O contrário também existe.
Não é aceitável humor racista nem humor pedófilo.
De resto, não se trata de proibir, mas de criticar.
Humoristas brasileiros, porém, nem sempre recebem bem as críticas ao que fazem.
Reclamam do politicamente correto.
O politicamente correto é esse outro que não aceita mais passivamente ser humilhado.
É fácil ser politicamente incorreto quando não se é o objeto da humilhação.
Charlie Hebdo não zombava de muçulmanos. Zombava da ignorância e da superstição.
Não ironizava a religião como fato da vida privada. Atacava o fanatismo.
Há uma diferença abissal entre atacar a cor de uma pessoa ou sua inclinação sexual e atacar a intolerância.
Daí reflexão:
Poucos intelectuais interpretaram tão profundamente o terrorismo
quanto o francês Jean Baudrillard. Em “Power inferno”, ele traduziu os
paradoxos do terror: “Se o objetivo do terrorismo é desestabilizar a
ordem mundial exclusivamente pelas suas forças, então ele é absurdo: a
relação de forças é tão desigual – e, de qualquer maneira, já há tanta
desordem nessa ordem mundial e tanta desregulação – que é inútil tentar
produzir mais”. O Ocidente está acostumado a negociar. A negociação
exige que o outro queira receber algo em troca para mudar o seu
comportamento. Os terroristas não têm valor de troca. Sabem que vão
morrer. Morrem para existir. Não negociam.
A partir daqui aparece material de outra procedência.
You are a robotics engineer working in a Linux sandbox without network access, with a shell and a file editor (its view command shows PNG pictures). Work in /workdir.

O Ocidente está habituado a oferecer a preservação da vida como moeda
forte a todos que o atacam. Baudrillard observa: “O terrorismo não
inventa nem inaugura nada. Leva simplesmente as coisas ao extremo, ao
paroxismo”. Leva ao extremo a ruptura do terrorista com o seu bem mais
precioso: a própria vida. Os homens que atacaram Charlie Hebdo
tornaram-se reféns de si mesmos a partir da primeira morte. Era o que
buscavam.
A execução do policial sobre a calçada sintetizou esse corte.
Qualquer um se pergunta: o que eles querem para parar? Nada. Daí a
conclusão de Baudrillard: “Aquilo que ressuscita o terrorismo é alguma
coisa que não se negocia num sistema de diferenças e de trocas
generalizadas”. Esse é o problema. Não há campo possível de
entendimento. Os fundamentalistas transformam o ponto forte das
sociedades democráticas – a tolerância – em ponto fraco: sabem que o
Ocidente não pode responder na base do olho por olho dente por dente
para não cair na intolerância que rejeita. Não há mais limite. Essa é a
consequência.
O terrorismo toma o Ocidente inteiro como refém, obriga-o a suspeitar
de todo mundo e produz uma obsessão pela segurança. O que pretendem
dizer com seus atos inomináveis? Que sentido desejam dar a esses atos?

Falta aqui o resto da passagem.